Let me go back to this quote of your from above for a second:
I asked because genomes and morphologies speak to particular histories of various species. We can ask what kinds of genetic changes would have to result to get from a land dwelling mammal to an aquatic one. That to me, appears to be a very large ‘macroevolutionary’ change so to speak. Here is a neat paper that asks, are there signatures in the genome that speak to such changes occurring and they find that many of them were quite small! Just like someone who has a blueprint that they make a few tweaks to each iteration:
Perhaps you can elaborate on this a bit. As in it appears that you are well extremely close to well agreeing with evolution. This is where one eventually aims to identify the original ‘kinds’ but the original ‘kinds’ are more similar that everything they supposedly branched in to (and all of the ‘kinds’ should be their own ‘kind’ and so forth until one accepts common descent of all species).
We have two options here. Either the rate was unbelievably high in the past and then all of a sudden slowed down to virtually stop with no mechanisms or methods proposed (as you seem to be advocating) or the rate is actually indeed quite slow–as in speciation is ‘rare’ on the timescales we can observe quite naturally.
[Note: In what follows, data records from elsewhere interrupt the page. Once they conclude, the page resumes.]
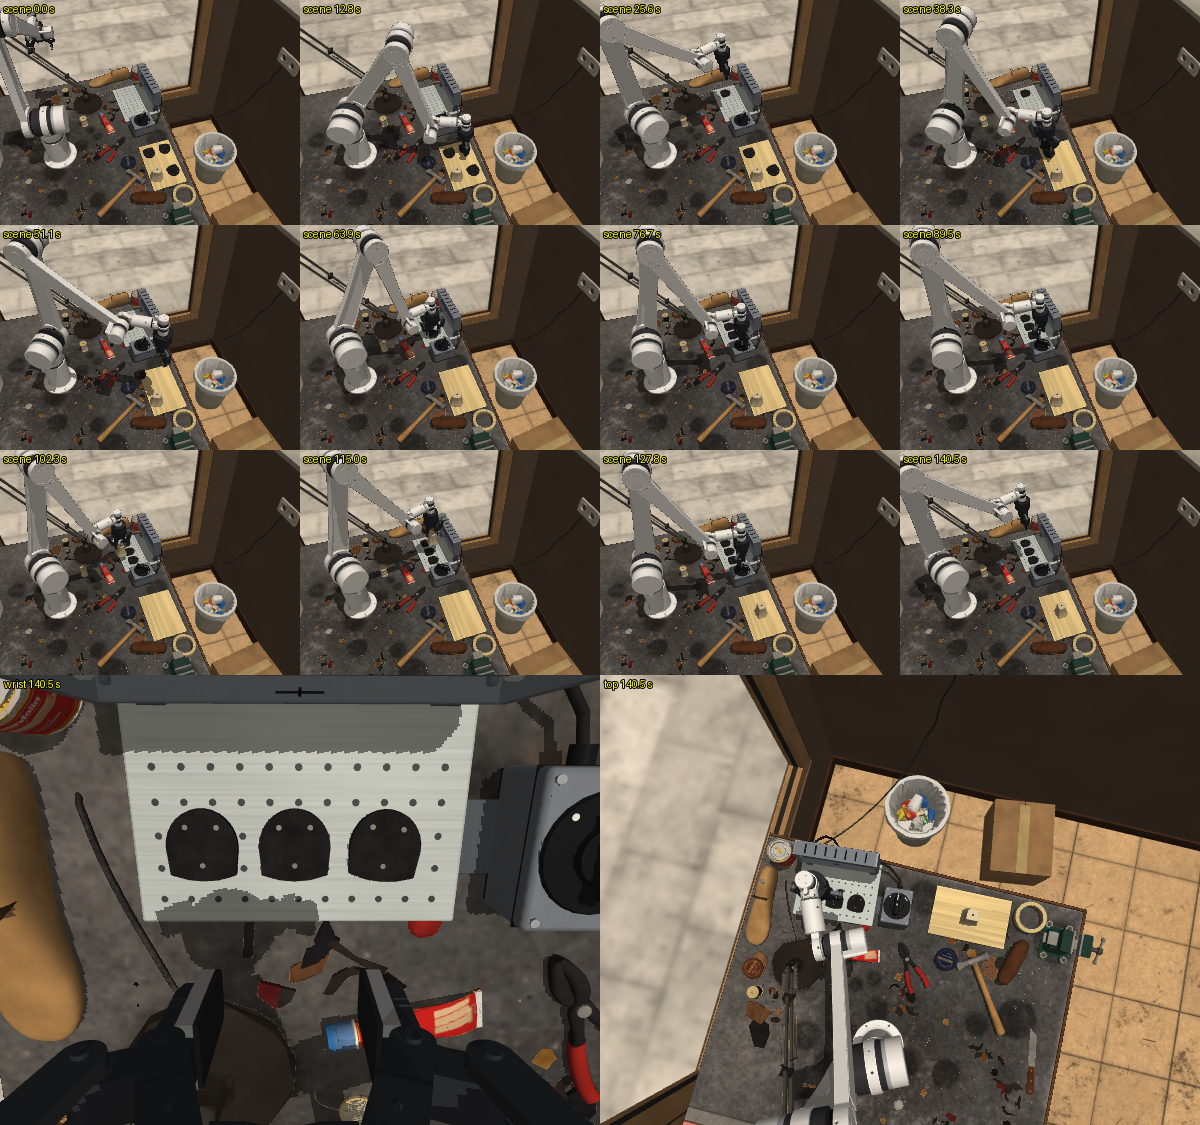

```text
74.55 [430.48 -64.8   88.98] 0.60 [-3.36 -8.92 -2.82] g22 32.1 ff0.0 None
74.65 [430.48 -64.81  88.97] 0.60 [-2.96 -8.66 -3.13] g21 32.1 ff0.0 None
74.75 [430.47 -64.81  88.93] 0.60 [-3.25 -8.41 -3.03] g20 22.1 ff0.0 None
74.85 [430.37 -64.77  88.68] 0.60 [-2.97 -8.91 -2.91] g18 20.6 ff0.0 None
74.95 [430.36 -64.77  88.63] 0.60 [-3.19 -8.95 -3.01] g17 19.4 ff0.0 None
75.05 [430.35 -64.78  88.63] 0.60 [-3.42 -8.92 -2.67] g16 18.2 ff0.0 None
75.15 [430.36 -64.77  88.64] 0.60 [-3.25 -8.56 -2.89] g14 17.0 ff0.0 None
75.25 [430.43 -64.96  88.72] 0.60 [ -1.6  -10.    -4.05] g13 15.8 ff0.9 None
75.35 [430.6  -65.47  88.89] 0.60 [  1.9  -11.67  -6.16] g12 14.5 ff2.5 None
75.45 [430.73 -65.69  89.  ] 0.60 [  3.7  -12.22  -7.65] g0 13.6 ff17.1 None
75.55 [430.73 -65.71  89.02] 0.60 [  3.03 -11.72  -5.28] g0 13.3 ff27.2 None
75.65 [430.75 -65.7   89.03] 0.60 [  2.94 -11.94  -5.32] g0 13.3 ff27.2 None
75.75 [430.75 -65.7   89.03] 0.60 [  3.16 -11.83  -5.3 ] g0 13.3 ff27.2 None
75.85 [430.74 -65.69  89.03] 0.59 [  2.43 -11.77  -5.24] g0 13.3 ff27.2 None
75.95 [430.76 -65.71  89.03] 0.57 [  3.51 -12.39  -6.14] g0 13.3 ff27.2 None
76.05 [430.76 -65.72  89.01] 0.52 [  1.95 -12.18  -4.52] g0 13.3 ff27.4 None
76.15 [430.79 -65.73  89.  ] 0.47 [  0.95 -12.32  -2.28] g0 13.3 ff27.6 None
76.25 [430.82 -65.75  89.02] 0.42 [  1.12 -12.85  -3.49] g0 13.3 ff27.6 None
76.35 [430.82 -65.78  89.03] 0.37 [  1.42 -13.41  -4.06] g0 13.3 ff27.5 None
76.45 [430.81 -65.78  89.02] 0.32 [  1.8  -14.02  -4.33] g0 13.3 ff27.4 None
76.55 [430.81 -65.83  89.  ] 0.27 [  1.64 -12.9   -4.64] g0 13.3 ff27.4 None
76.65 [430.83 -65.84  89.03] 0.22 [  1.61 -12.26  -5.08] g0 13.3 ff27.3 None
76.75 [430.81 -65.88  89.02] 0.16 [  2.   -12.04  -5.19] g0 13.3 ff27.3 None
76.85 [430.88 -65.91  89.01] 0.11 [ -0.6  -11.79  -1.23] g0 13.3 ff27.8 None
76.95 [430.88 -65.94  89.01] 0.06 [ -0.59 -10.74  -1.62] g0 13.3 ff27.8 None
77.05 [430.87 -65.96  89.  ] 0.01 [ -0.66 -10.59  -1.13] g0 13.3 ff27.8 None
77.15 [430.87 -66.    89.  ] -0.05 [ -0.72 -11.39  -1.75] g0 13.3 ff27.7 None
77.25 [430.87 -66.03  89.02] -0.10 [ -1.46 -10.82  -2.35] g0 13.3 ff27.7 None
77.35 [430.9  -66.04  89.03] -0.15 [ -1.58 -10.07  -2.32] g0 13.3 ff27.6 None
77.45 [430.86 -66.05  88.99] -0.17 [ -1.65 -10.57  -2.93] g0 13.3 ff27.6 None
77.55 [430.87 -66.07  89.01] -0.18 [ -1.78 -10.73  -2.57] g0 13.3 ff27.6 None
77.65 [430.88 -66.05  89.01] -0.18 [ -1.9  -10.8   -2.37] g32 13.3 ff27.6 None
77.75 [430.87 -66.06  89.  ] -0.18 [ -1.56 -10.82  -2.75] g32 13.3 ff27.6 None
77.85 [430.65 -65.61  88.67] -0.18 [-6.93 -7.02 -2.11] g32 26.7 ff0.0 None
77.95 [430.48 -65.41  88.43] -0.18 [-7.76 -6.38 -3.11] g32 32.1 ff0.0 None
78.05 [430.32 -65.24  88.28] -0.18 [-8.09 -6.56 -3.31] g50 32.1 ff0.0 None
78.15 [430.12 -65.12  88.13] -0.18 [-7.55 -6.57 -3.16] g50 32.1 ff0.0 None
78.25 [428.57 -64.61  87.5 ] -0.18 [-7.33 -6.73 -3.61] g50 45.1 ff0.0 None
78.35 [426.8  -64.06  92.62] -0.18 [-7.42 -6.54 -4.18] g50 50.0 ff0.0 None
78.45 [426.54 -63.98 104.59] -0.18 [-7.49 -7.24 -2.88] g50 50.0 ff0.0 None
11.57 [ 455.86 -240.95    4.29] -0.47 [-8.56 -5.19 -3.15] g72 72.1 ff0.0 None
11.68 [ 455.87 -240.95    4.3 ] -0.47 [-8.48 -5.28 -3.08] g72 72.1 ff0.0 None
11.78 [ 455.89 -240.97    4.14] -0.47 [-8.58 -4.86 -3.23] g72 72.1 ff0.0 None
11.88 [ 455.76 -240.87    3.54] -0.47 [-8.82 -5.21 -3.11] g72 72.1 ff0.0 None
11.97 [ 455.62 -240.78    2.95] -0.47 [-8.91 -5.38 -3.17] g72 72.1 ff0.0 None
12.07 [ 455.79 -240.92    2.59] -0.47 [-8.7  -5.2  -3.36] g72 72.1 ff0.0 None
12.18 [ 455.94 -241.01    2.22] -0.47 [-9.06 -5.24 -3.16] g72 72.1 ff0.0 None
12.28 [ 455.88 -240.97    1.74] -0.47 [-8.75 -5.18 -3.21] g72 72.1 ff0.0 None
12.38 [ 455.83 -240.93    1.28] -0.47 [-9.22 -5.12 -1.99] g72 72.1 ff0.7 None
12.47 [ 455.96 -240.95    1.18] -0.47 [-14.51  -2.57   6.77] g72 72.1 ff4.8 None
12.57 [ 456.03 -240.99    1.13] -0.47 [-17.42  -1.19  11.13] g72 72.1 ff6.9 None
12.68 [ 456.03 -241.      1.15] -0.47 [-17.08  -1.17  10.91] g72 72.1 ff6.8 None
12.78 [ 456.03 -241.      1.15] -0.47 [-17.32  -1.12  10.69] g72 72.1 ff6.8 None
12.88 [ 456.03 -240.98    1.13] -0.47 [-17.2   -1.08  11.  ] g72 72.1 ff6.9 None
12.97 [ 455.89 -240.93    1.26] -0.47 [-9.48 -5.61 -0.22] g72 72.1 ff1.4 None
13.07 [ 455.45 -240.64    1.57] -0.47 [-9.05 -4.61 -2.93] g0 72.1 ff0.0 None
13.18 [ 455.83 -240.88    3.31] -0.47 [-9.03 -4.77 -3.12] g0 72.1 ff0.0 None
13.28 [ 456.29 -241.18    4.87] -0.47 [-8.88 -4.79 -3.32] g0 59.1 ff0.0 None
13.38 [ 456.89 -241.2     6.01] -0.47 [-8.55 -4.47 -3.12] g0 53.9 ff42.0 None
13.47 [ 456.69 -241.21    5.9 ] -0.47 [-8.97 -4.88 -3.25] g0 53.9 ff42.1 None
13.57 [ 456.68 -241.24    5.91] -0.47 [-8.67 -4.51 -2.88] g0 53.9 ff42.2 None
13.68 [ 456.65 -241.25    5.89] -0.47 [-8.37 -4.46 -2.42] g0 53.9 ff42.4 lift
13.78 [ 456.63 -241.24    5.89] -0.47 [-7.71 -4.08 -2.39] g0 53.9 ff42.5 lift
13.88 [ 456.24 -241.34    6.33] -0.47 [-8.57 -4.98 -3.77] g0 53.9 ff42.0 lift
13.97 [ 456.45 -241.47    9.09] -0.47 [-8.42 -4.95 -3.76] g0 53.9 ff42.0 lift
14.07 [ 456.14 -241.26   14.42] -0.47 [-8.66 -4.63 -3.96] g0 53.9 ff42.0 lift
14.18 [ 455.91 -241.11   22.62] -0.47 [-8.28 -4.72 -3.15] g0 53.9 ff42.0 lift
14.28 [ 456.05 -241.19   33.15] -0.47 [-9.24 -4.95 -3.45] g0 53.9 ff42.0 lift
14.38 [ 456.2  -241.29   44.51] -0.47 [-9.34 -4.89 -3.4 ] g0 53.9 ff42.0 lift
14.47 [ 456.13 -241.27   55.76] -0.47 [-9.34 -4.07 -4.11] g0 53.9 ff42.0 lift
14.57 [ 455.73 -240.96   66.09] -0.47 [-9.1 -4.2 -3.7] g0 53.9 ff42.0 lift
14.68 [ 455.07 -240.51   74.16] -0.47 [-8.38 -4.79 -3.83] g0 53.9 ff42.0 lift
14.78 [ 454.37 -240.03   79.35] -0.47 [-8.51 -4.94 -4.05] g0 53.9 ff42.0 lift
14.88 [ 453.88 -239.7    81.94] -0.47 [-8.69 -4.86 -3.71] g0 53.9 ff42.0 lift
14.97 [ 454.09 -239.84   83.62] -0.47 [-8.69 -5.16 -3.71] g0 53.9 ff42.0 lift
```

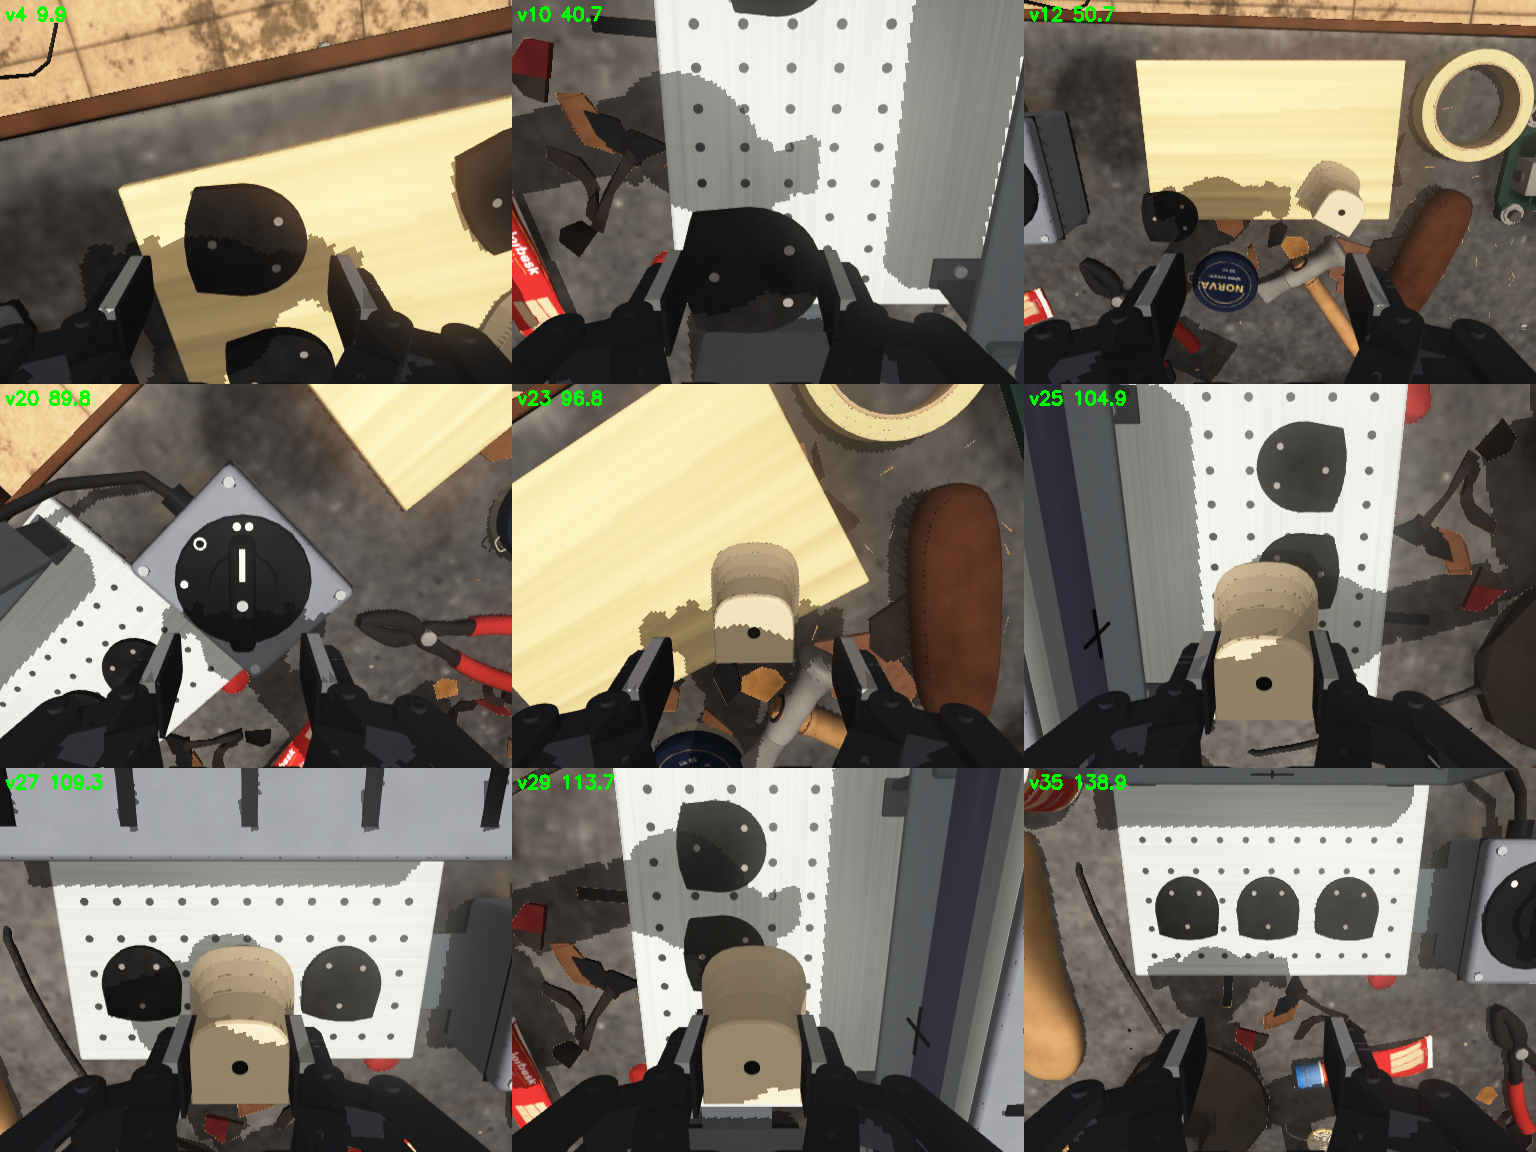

The most rapid speciation documented for marine vertebrates (as of 2017 that I’m aware of according to the abstract) took 8,500 years:
Perhaps another way of looking at macroevolution is to say this the type of evolution that transformed microbes to man. This would require the development of many new features and functions. Then we could give a definition as;
Macroevolution is evolution that produces new features or functions.
This is close to Futuyma’s definition; “A vague term for the evolution of great phenotypic changes, usually great enough to [put] the lineage into a distinct genus or higher taxon.”
The point of using allele instead of gene is that we are following a mutation through time in a population. It only makes sense to compare the mutation to the unmutated section of DNA (i.e. orthologous DNA). For example, if there is an MHC allele that confers resistance to small pox it would make sense to follow that allele since everyone will have the MHC gene in question.
That definition works for most situations, but it may not work as well in cases of horizontal genetic transfer.
I don’t see how that would work. If we compared the chimp and human genomes, would we see expect to see a difference in functional information? Could macroevolution simply be a shift in function that would still have the same amount of overall functional information?
What about the evolution of primates (including humans) from a shared common ancestor? Would that qualify as macroevolution within this regime?
The line between genera is an arbitrary human construct, so that is a very subjective definition (as I am sure Futuyma would agree). There is no objective criteria for putting species in the same genera.
Durston’s method only looks at protein sequences, not at morphological change. I think it is wrong to assume that you need new proteins in order for a feature to change. Is the evolution of a fish fin into a tetrapod limb an increase in functional information?
On top of that, Durston’s method does not take promoter and RNA sequences into account. Changes in gene expression are often as important as changes in protein sequence, and Durston’s method will not necessarily pick up on these changes. It is also interesting that Durston’s method seems to be saying that the only functional information in the genome is found in translated proteins which would put the percentage of functional DNA in the human genome at about 1-2%.